Settantacinque anni da eventi che hanno segnato il corso della Seconda guerra mondiale e i sette decenni successivi, a livello di equilibri politici e di potere globale. Il primo ci riguarda da vicino ed è la liberazione di Roma dal nazi-fascismo. Era il 4 giugno 1944 e la capitale era reduce da nove mesi devastanti, dopo l’Armistizio, la fuga della famiglia reale a Brindisi, la dichiarazione di città aperta, la barbarie compiuta dalle truppe d’occupazione e l’eccidio delle Fosse Ardeatine in seguito all’attentato di via Rasella ad opera dei GAP. Un oceano di sangue, di violenza, di abisso ma anche immense speranze e la grandezza di chi ebbe la forza d’animo di sacrificare finanche la vita inseguendo un ideale di giustizia e libertà. Nove mesi intensi, devastanti, tragici ma, al tempo stesso, esaltanti per le passioni civili che seppero mobilitare e che sarebbero state alla base dei partiti che, di lì a qualche anno, avrebbero innervato il nuovo Stato democratico.

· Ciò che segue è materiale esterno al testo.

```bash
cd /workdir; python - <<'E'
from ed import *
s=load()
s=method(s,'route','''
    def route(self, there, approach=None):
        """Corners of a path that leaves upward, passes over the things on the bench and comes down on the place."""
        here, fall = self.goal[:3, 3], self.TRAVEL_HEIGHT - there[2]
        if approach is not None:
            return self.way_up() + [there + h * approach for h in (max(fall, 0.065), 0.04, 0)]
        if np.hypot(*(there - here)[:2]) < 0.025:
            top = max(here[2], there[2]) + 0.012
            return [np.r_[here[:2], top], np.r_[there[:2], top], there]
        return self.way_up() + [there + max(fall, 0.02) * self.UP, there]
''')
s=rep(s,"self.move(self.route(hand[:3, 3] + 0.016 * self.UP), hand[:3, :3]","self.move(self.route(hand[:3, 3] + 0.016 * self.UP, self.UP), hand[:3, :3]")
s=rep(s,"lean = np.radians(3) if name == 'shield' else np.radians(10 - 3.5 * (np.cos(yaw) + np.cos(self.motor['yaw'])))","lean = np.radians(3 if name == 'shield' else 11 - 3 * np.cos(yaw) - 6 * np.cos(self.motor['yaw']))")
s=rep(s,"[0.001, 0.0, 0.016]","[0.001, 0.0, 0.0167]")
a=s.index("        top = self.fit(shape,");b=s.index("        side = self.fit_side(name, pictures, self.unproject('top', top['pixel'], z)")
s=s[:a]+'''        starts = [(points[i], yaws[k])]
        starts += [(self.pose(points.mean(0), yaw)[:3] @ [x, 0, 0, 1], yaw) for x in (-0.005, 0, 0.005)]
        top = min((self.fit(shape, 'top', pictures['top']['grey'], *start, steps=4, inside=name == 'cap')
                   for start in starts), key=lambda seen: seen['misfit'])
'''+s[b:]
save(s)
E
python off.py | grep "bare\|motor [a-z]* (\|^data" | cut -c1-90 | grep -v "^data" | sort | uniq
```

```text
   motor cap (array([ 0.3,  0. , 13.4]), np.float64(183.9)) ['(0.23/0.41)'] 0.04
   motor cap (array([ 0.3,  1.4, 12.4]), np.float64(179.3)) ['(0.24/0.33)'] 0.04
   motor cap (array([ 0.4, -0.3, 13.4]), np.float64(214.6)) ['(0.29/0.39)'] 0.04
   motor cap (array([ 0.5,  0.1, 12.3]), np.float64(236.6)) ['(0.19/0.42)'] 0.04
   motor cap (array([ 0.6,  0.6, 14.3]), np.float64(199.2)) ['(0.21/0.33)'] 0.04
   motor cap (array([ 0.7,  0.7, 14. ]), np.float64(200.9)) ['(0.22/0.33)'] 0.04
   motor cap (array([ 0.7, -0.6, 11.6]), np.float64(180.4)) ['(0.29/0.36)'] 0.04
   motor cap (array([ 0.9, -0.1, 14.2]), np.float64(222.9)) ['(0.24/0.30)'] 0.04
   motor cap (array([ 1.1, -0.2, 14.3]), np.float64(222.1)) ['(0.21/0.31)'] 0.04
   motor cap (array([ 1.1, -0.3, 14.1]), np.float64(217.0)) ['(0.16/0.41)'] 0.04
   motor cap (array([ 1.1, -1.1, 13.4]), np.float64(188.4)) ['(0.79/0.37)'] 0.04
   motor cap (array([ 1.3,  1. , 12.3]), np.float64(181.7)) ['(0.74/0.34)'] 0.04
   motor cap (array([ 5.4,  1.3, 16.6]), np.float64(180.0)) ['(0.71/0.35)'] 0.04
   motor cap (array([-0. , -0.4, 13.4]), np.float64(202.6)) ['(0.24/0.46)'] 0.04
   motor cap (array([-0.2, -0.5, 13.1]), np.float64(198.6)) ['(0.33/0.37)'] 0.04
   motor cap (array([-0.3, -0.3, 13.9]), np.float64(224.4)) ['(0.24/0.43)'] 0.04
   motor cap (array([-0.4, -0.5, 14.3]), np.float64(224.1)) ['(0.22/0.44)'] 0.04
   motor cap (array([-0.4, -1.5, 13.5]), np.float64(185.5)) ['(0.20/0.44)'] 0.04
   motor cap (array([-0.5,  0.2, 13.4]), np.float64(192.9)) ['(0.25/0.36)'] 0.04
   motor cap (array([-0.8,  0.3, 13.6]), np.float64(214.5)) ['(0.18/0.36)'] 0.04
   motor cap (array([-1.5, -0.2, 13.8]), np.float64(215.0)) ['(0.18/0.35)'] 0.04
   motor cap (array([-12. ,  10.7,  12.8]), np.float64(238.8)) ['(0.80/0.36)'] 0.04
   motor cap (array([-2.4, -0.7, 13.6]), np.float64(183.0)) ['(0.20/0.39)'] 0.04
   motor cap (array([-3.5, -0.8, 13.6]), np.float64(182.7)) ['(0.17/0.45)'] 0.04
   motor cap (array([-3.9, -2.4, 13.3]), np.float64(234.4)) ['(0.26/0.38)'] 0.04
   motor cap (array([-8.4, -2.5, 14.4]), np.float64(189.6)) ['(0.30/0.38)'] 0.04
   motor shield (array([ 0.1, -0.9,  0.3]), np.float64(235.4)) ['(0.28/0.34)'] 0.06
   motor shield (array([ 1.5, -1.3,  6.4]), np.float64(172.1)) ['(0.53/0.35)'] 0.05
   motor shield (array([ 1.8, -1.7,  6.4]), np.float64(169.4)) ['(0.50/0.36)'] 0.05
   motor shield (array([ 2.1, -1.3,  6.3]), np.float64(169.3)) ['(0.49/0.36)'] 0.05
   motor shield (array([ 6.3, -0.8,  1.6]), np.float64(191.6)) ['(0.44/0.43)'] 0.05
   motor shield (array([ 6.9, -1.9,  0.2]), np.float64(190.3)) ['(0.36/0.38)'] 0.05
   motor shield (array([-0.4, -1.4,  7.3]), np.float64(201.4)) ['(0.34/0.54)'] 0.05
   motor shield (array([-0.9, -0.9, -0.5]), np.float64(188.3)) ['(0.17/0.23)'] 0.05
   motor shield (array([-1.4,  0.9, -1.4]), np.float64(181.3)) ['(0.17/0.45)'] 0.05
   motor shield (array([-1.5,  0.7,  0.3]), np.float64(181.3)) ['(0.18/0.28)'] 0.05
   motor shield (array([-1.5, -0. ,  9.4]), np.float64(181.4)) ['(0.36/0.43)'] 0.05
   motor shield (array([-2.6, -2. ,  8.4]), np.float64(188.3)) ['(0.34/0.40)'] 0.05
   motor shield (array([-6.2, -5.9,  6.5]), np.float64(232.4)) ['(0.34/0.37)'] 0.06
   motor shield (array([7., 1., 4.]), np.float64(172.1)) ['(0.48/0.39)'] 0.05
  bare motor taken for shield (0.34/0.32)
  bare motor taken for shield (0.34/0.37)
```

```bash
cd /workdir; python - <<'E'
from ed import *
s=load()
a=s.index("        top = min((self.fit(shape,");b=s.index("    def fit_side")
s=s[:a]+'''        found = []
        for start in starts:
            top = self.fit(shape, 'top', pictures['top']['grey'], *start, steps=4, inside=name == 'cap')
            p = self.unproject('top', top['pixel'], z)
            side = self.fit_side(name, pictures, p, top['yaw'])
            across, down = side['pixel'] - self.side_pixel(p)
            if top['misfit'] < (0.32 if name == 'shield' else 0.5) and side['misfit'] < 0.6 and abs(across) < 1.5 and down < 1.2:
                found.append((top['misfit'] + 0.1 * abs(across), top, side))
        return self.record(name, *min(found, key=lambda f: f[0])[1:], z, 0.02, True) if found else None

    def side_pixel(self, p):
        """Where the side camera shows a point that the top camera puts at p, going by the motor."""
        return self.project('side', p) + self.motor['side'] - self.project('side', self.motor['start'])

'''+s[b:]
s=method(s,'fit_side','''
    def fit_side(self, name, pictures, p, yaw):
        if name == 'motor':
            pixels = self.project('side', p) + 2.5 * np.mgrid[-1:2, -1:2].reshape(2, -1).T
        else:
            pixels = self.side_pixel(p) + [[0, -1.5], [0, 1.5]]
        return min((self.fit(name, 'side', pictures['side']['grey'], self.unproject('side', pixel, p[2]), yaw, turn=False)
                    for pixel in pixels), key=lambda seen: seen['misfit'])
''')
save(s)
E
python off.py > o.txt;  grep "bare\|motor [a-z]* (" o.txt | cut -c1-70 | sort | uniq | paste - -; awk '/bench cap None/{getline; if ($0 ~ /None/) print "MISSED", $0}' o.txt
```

Settantacinque anni e a me tornano in mente i racconti di zio Augusto, il quale tornò a Roma nei giorni della riscossa e rimase felicemente colpito dal fatto che, improvvisamente, i giornali avessero ritrovato il coraggio di esprimere un pluralismo di idee e posizioni che negli anni del regime e del sostanziale monopolio dell’agenzia Stefani sarebbe stato inconcepibile.
Settantacinque anni dallo sbarco alleato in Normandia, con tutto ciò che esso comportò, ed è una buona occasione per riflettere su quanto sia importante, oggi più di ieri, che le due sponde dell’Atlantico tornino ad avvicinarsi e che il dialogo riprenda proficuo e costruttivo, nell’interesse non solo dell’Occidente ma di rapporti planetari messi drammaticamente a repentaglio dall’ottusità di un presidente, Trump, che costituisce un elemento di rottura senza precedenti nelle relazioni internazionali.
Settantacinque anni e celebrazioni, ricordi, analisi, prospettive, costanti riferimenti al quadro storico di allora e di oggi e riflessioni sul nostro futuro.
Mi viene in mente la mano ignota che su un muro della Capitale scrisse: “Annatevene tutti, lasciateci piagne da soli”: riassunse al meglio lo spirito del tempo. Per non dimenticare.